We saw an example of this during the national team pause, when a widely shared infographic conveniently informed us that the player had been deemed – by a wide margin – the worst signing of the recent market by a survey of 20 agents. And of course, the press are by no means the only ones in such behavior. Club channels, influencers, unidentified profiles with a oddly high number of fake followers: everybody with a vested interest is now essentially operating along the same principles, an environment explicitly nosed towards controversy.

The Psychological Toll

Endless scrolling and tapping. What is happening to us? Do we realize, on any level, what this infinite sluice of irritation is doing to our minds? Quite apart from the essential weirdness of being a player in the center of it all, knowing on a bizarre butterfly-effect level that every single thing about them is now essentially content, commodity, public property to be packaged and traded.
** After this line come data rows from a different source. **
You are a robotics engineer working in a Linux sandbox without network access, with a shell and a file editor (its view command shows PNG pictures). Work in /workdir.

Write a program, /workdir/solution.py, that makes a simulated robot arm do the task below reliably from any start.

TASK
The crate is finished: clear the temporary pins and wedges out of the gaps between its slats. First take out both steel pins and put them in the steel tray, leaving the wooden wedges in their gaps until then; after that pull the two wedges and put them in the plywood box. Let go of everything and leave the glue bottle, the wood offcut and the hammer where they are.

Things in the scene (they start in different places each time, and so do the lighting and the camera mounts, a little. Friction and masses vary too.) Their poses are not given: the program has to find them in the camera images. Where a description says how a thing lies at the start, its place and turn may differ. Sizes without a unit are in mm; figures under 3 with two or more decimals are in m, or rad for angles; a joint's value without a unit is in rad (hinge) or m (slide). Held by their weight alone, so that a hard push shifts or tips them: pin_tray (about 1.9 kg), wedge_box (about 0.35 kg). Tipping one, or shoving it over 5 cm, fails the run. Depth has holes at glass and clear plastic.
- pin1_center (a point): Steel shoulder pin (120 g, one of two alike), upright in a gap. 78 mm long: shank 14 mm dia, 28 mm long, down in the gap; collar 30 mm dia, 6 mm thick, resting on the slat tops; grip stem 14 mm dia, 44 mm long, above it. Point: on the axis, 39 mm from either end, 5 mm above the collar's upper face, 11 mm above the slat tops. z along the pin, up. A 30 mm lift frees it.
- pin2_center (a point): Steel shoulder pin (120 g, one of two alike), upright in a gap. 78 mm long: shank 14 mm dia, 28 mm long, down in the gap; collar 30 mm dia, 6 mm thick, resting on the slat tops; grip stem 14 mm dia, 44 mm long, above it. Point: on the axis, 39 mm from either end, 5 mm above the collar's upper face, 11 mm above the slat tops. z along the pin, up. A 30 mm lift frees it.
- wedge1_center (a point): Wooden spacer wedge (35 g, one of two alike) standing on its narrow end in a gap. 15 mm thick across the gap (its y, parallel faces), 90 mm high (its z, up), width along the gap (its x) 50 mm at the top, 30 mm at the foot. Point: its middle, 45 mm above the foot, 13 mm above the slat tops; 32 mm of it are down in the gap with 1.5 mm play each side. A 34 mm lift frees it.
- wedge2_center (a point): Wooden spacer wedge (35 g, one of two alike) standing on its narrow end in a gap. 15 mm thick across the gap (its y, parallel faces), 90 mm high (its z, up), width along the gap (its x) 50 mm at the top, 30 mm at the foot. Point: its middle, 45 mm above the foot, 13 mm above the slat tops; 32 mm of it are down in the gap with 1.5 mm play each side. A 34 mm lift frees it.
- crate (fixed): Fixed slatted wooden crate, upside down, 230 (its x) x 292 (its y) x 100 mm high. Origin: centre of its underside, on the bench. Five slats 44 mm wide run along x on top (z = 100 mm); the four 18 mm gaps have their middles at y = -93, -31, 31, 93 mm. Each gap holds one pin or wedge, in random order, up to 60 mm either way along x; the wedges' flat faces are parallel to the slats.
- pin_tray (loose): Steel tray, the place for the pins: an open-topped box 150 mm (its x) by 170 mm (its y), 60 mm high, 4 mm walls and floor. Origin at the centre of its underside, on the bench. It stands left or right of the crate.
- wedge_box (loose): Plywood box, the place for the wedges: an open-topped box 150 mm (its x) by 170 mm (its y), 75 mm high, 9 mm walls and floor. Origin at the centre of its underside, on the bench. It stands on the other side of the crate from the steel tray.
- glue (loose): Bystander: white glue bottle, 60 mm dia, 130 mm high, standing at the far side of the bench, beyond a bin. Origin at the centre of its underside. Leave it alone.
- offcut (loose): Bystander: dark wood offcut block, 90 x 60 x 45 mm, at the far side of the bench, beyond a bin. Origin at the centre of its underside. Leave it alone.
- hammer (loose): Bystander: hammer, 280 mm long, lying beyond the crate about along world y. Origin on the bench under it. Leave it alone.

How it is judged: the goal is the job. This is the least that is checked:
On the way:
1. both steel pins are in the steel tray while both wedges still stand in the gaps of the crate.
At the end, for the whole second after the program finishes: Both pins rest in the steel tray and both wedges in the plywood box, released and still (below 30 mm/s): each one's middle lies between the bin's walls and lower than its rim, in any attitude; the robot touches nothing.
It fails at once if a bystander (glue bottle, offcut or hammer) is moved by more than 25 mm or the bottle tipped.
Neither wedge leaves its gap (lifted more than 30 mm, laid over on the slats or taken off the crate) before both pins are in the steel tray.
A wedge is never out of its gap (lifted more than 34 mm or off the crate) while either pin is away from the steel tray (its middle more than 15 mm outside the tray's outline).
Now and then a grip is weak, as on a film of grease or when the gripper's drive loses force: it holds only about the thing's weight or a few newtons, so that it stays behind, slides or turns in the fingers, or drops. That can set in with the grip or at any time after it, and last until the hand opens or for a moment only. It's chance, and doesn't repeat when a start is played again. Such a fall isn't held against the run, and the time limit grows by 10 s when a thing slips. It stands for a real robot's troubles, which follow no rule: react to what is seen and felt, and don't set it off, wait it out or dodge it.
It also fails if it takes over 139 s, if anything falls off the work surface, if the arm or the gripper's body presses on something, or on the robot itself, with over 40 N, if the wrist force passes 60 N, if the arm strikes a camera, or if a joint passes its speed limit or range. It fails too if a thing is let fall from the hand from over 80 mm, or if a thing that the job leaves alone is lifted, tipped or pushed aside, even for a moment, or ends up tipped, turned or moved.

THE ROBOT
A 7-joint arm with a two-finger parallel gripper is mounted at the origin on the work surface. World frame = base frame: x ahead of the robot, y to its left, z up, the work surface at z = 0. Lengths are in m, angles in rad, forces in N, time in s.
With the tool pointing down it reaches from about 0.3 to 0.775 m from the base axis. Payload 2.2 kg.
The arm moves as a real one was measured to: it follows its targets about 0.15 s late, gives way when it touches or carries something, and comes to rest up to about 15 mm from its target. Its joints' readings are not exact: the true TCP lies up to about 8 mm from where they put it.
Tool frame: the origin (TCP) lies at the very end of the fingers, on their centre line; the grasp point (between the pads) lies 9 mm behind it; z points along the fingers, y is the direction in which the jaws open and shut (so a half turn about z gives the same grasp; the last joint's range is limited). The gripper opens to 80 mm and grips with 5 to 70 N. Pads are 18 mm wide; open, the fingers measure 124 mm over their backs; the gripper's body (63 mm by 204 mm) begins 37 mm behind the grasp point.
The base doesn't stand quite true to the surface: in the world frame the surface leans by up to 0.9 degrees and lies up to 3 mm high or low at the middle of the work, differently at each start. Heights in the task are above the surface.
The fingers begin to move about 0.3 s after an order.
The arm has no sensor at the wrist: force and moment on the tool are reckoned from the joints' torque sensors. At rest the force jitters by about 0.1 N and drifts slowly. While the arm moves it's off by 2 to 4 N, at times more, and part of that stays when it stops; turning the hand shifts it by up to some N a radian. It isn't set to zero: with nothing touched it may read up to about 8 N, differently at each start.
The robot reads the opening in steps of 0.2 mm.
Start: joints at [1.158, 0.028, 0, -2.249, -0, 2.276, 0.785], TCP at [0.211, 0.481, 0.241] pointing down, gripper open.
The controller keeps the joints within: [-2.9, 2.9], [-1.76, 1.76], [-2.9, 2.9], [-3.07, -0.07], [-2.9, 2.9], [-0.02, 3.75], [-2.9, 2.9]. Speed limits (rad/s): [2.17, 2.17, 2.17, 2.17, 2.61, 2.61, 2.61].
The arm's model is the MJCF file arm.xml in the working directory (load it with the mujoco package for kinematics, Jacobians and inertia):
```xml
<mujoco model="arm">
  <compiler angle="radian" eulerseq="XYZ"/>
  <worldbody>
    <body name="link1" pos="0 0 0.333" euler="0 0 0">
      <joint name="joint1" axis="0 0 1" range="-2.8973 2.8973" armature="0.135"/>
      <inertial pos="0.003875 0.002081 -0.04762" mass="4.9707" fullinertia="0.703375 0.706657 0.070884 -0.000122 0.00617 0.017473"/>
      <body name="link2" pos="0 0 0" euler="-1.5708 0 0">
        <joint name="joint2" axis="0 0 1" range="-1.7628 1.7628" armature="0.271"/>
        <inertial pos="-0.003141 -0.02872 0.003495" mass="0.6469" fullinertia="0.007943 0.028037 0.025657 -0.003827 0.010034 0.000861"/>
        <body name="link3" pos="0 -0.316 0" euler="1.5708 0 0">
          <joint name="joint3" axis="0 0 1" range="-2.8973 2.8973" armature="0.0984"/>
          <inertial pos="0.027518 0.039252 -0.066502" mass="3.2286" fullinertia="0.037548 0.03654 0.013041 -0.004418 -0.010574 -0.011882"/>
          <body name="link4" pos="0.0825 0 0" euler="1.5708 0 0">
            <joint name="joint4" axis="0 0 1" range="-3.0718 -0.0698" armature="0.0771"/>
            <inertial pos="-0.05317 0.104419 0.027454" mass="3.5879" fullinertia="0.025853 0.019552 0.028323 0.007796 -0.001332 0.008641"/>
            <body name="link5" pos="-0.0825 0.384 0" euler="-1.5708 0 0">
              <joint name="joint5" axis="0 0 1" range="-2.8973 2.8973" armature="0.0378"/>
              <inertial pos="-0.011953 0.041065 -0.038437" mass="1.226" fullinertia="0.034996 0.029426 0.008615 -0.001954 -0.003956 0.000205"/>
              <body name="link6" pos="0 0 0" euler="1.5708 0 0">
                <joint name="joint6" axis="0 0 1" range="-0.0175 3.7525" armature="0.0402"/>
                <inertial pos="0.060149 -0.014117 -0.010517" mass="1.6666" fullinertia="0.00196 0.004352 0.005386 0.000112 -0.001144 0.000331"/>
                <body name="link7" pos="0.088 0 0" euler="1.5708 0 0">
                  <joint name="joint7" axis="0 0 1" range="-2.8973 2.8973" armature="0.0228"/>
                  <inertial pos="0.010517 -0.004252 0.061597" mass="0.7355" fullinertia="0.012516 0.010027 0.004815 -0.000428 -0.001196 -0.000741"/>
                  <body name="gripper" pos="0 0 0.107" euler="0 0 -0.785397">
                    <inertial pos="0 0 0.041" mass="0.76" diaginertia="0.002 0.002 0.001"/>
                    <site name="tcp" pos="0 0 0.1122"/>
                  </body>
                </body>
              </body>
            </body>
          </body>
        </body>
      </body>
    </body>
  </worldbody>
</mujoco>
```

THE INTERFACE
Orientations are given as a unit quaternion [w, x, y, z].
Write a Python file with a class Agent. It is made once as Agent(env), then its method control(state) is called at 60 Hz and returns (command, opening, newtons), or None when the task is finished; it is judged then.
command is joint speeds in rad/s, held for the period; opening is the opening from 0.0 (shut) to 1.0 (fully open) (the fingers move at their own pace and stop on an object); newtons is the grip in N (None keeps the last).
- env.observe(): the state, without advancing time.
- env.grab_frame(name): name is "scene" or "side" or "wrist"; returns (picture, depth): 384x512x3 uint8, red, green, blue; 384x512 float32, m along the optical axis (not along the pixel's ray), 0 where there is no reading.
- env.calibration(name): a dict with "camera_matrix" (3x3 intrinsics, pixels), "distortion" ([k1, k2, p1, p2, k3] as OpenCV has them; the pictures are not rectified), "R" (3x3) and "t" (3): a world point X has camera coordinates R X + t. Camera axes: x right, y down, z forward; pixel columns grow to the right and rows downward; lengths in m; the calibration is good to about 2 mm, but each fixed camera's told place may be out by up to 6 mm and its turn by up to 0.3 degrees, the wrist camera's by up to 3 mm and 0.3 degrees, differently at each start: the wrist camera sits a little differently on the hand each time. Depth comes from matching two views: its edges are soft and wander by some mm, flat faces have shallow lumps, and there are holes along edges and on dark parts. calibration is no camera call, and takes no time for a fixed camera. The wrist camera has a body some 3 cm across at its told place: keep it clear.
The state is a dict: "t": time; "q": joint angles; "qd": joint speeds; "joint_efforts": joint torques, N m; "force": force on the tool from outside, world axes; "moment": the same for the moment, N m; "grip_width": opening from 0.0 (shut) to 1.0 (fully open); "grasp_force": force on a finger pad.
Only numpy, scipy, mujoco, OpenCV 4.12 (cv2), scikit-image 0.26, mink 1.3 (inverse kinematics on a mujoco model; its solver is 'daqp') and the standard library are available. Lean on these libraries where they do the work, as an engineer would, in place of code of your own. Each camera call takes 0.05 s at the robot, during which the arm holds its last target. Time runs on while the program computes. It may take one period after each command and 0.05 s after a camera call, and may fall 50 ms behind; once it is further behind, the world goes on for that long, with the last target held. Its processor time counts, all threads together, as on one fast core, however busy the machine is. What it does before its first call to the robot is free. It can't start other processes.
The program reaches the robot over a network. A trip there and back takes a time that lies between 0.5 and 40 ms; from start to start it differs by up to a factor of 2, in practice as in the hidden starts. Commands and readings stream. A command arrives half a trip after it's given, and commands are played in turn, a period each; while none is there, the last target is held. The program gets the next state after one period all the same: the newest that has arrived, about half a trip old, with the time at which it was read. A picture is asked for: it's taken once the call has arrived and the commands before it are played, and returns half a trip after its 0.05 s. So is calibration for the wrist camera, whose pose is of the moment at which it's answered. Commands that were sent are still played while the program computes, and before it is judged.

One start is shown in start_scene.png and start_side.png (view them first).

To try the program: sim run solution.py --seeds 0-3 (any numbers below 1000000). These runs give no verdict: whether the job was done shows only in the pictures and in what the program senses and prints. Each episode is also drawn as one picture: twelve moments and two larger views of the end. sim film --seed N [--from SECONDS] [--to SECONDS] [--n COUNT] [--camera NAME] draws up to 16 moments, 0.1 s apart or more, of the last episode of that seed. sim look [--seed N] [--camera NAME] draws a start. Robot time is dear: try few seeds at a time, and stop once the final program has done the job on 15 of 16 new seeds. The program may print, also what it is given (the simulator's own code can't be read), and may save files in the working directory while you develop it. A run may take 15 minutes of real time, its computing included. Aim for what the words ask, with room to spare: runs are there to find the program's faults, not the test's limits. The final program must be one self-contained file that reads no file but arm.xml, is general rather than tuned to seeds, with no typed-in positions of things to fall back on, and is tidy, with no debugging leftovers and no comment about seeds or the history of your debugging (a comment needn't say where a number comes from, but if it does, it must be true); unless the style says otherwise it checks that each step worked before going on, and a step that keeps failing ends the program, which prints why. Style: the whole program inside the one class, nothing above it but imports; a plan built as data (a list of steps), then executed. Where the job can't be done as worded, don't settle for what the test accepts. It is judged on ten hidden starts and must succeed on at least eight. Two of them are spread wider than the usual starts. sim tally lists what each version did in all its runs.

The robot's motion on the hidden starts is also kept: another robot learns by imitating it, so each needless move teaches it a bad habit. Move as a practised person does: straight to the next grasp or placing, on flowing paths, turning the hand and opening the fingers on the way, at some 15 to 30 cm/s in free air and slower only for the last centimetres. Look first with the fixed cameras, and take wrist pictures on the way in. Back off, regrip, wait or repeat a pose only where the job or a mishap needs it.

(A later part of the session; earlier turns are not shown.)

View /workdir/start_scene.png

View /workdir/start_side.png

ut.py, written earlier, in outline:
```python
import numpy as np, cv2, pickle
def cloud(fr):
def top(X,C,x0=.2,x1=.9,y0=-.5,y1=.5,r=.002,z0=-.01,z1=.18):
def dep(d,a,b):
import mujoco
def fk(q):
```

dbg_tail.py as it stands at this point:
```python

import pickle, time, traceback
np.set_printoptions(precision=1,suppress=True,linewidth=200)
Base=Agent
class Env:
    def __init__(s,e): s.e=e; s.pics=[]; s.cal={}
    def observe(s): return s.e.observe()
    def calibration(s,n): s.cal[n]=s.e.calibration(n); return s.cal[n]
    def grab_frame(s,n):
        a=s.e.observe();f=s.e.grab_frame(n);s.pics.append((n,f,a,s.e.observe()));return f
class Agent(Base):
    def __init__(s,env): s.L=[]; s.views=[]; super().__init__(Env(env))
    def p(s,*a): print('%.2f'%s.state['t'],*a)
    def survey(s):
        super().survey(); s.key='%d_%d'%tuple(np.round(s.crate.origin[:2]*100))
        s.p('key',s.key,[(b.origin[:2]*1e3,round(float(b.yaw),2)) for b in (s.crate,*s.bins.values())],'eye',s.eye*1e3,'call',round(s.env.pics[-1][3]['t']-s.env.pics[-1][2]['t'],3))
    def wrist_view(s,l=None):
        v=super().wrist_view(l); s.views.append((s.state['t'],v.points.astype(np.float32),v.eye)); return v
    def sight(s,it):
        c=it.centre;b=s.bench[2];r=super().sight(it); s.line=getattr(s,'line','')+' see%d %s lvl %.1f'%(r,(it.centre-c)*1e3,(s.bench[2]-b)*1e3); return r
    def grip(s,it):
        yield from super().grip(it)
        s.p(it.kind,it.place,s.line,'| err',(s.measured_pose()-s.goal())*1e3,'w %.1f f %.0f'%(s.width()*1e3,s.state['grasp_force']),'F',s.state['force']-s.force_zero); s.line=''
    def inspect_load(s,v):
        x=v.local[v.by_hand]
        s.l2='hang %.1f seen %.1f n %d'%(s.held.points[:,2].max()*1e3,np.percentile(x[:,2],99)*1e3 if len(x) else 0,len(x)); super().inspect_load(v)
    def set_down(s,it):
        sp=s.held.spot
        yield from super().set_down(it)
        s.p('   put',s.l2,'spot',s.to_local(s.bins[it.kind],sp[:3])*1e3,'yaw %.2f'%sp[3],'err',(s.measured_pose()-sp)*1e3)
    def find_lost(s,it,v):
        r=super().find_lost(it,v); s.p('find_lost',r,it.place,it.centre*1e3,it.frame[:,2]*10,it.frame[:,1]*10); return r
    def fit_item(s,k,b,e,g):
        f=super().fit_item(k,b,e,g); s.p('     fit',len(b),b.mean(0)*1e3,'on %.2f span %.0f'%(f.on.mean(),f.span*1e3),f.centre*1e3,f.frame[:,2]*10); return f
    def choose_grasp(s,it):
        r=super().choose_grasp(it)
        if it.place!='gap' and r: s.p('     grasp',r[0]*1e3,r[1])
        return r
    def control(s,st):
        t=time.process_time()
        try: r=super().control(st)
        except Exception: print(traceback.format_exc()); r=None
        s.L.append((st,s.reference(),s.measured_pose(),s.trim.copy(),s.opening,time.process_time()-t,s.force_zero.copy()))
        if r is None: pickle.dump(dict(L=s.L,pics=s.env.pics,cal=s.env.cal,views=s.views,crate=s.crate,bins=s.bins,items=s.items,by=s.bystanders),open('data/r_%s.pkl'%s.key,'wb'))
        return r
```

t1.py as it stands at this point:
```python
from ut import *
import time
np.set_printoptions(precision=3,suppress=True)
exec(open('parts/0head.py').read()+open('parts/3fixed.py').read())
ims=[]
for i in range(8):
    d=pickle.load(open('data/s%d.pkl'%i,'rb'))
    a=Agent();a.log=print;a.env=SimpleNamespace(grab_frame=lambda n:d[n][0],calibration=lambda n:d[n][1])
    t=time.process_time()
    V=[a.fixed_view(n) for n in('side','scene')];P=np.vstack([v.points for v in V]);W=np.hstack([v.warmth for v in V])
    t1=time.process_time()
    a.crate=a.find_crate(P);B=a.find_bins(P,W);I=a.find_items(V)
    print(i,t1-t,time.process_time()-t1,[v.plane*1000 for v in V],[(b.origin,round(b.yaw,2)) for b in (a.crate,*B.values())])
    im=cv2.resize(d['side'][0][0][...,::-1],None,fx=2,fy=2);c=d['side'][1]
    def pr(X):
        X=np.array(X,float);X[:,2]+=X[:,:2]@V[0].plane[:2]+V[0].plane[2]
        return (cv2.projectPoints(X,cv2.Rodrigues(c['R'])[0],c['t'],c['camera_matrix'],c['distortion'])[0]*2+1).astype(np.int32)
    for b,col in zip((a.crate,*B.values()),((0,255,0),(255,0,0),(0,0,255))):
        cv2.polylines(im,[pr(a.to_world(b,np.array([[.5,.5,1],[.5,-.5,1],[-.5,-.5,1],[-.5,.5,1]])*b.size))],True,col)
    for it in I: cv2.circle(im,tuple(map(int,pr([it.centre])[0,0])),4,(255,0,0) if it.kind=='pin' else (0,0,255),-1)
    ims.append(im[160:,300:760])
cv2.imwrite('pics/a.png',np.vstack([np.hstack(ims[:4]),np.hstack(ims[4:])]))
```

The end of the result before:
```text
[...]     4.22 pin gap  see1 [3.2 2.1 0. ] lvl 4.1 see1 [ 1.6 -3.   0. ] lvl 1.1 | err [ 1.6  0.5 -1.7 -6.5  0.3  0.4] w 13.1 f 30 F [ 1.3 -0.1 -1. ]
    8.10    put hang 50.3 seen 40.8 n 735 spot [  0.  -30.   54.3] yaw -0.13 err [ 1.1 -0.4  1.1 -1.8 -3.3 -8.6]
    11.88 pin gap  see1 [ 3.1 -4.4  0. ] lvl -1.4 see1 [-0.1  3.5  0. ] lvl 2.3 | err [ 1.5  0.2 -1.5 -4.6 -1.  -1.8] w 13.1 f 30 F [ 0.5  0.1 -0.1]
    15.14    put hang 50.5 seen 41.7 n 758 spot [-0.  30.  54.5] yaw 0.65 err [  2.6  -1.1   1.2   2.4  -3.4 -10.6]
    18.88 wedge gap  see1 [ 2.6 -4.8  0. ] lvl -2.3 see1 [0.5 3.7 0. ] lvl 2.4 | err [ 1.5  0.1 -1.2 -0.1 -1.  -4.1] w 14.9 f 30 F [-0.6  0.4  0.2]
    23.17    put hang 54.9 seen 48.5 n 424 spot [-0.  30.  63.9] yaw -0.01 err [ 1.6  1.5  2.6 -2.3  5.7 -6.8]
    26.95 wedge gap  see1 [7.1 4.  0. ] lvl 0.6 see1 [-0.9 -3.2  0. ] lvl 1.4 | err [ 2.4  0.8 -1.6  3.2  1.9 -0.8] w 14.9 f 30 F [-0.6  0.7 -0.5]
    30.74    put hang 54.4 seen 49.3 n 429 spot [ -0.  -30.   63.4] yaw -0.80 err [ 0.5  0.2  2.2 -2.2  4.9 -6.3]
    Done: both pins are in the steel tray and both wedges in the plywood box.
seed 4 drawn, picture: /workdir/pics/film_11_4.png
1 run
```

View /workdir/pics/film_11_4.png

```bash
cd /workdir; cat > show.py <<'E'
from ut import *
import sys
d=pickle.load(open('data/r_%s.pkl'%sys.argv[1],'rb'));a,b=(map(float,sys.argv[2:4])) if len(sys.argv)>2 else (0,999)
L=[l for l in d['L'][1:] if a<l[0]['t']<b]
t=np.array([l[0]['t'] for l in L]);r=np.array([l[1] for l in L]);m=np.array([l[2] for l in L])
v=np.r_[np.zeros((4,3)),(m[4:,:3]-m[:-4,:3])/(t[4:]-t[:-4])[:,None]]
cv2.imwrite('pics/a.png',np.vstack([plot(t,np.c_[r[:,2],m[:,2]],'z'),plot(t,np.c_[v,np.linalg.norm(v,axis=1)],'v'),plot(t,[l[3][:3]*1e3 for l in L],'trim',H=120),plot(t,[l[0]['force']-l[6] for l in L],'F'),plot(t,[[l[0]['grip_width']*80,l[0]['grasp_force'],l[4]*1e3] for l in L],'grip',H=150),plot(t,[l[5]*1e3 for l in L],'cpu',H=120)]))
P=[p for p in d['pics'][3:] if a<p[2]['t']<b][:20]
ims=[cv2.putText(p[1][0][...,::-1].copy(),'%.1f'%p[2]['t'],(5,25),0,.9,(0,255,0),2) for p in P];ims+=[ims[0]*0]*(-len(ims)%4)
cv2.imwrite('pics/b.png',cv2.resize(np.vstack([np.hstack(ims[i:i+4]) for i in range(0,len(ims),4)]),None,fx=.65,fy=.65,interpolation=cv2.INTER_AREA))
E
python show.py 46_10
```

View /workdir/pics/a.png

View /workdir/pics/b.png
Indeed, in part this is because United are United, the entity that continues to feed the cycle, a major institution that must always be generating the strong emotions. But also, partly this is a temporary malaise, a pendulum of opinion most visibly and harshly glimpsed at this time of year, roughly four weeks after the window has closed. All summer long we have been desiring footballers, praising them, drooling over them. Yet, only a handful of games later, many of those very players are now being dismissed as failures. Is it time to worry about a new signing? Did Arsenal actually need Viktor Gyökeres wise? What was the point of another expensive buy?

A Wider Issue

It feels appropriate that Sesko meets their rivals on the weekend: a team at once 13 months unbeaten at their stadium in the Premier League and yet in their own situation of perceived turmoil, like filing a a report on a person who went to the shops half an hour ago. Defensively suspect. Mohamed Salah past his prime. Alexander Isak an expensive flop. The coach bald.

Perhaps we have failed to understand the way the narrative of football has begun to supplant football itself, to inflect the way we view it, an entire sport repivoted around discussion topics and immediate responses, something that happens in the background while we scroll through our devices, unable to detach from the constant flow of opinions and more takes. Perhaps this player taking the hit at present. But in a way, we're all sacrificing a part of the experience here.

Alexis Anderson
Alexis Anderson

A fashion enthusiast with a passion for sustainable and comfortable clothing, sharing insights on loungewear trends.